Publik bisa jadi familiar dengan kutipan, ‘satu apel sehari bisa buat hindari dokter’, dengan makna apel yang menyehatkan. Namun, bagaimana dengan segelas wine atau anggur merah?

Dalam beberapa waktu terakhir sudah banyak studi yang menyebutkan wine juga mengusung banyak manfaat untuk kesehatan, termasuk dalam mencegah penyakit berbahaya. Studi kesehatan terbaru menyebutkan anggur merah ternyata juga dapat mencegah diabetes tipe 2.

Studi tersebut dimuat dalam jurnal ‘Diabetologia’ di Inggris beberapa waktu lalu. Dilansir dari laporan Boldsky, studi mengungkapkan bahwa dengan mengonsumsi segelas anggur merah setiap hari setelah makan, akan membantu mengurangi risiko orang yang terkena diabetes melitus tipe 2 sebesar 27 persen. Namun, hal ini tidak semata-mata hanya mengonsumsi rutin segelas anggur merah saja, melainkan diimbangi dengan pola hidup yang sehat.

Lebih jauh, studi tersebut menjelaskan kandungan antioksidan dan flavonoid di dalam anggur merah dapat menjaga produksi hormon insulin di dalam tubuh.

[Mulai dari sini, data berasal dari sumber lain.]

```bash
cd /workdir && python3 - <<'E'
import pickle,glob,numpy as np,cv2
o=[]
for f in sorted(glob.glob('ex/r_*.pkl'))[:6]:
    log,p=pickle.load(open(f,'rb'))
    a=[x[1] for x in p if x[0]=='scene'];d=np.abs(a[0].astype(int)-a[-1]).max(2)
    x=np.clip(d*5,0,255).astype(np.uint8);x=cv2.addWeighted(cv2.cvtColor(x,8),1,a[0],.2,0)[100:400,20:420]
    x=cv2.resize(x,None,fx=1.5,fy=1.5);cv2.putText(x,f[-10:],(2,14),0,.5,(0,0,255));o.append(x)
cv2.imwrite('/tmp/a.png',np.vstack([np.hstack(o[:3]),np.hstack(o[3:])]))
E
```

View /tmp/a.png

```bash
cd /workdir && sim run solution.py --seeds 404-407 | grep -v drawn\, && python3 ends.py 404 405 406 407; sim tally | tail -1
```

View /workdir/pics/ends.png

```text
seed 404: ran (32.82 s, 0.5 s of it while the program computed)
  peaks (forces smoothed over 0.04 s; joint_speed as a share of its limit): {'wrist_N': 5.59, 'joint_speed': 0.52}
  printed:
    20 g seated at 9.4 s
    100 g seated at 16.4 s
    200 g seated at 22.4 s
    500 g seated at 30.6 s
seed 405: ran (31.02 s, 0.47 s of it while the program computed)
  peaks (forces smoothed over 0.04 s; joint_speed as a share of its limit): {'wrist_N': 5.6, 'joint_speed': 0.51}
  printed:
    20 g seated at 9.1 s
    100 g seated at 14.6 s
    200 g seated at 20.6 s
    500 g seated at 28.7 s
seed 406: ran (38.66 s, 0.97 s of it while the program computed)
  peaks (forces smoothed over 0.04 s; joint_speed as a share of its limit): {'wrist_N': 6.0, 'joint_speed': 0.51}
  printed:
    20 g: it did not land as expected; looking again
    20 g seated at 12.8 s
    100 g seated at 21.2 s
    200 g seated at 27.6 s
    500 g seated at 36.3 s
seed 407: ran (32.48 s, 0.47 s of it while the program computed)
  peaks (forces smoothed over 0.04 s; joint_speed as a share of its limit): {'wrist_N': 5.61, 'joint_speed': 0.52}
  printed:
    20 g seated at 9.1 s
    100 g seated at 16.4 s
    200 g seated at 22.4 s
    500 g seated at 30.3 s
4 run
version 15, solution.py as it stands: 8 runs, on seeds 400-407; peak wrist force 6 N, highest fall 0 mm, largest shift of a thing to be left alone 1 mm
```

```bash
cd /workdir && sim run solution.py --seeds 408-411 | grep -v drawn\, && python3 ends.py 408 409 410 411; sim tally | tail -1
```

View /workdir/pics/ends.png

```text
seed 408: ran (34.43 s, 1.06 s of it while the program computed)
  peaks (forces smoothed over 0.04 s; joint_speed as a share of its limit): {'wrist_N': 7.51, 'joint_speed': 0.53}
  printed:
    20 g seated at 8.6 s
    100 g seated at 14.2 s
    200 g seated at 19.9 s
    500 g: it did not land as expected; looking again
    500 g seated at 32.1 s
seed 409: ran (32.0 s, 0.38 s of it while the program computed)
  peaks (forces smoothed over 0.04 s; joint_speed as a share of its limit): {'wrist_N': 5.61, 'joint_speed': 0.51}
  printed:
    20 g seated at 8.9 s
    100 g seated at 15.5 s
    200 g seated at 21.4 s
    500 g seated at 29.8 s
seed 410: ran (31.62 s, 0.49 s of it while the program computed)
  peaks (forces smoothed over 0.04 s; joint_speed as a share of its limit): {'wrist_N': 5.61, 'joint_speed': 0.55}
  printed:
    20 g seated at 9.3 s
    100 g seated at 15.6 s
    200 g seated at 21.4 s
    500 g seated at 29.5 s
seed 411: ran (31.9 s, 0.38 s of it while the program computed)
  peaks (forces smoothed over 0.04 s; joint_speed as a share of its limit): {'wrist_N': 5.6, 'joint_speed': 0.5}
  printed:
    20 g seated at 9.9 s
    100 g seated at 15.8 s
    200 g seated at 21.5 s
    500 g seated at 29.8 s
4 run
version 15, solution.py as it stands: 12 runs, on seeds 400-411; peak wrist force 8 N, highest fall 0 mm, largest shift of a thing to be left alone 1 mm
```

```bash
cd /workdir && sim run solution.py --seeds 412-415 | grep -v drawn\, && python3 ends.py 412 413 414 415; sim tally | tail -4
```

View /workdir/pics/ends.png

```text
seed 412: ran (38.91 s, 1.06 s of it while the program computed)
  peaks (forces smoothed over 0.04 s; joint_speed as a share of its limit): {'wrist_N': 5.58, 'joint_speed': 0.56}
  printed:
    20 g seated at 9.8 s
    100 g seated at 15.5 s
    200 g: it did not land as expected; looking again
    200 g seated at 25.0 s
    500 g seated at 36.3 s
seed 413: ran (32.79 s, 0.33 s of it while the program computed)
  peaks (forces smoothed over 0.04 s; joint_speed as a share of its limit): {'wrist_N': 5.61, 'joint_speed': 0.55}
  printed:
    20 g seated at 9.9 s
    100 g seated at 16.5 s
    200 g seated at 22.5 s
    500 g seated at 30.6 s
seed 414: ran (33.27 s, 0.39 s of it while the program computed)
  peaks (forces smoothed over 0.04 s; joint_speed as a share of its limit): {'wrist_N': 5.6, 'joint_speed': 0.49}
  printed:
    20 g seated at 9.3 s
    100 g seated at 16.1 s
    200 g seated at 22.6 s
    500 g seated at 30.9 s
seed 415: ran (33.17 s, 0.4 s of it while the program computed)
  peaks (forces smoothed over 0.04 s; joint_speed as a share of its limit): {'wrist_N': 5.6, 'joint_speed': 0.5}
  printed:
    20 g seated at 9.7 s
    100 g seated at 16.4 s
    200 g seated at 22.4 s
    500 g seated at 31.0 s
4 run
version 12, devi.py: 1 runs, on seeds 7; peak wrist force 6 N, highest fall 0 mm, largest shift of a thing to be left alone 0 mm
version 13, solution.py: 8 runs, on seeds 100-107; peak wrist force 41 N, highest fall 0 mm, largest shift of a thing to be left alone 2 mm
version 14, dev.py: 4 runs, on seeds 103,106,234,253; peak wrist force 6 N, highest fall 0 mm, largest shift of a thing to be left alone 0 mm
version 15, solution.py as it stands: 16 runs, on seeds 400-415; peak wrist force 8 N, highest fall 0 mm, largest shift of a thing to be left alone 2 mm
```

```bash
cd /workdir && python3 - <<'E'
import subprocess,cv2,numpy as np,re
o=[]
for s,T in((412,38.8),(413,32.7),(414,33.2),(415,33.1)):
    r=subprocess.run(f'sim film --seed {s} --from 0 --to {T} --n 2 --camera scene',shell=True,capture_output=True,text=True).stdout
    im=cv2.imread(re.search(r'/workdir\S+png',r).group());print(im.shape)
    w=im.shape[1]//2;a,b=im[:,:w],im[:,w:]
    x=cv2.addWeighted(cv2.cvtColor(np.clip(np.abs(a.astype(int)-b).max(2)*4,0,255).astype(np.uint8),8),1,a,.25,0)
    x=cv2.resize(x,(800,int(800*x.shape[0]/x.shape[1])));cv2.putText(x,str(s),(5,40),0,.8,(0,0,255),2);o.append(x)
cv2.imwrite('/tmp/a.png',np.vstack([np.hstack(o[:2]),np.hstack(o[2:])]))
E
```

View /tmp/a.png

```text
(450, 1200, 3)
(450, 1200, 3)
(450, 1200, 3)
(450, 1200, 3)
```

Dengan demikian, ia akan dapat mencegah diabetes tipe 2.

Insulin ini sendiri merupakan bagian terpenting karena dapat mengontrol jumlah kadar gula dalam tubuh. Jika tidak berfungsi dengan baik, seseorang akan merasakan sejumlah gejala diabetes tipe 2, seperti rasa lapar dan haus yang berlebihan, kelelahan, tubuh lemas, sering buang air kecil, fluktuasi berat badan, mengalami penglihatan yang kabur, serta memiliki jangka waktu penyembuhan luka yang buruk.

Penyakit diabetes melitus tipe 2 merupakan salah satu penyakit yang tidak bisa disembuhkan, tapi gejalanya masih bisa diobati sebagai bentuk pencegahan. Dengan mengonsumsi makanan sehat, pola diet yang seimbang, rajin berolahraga, dapat membantu mencegah terkena penyakit diabetes ini.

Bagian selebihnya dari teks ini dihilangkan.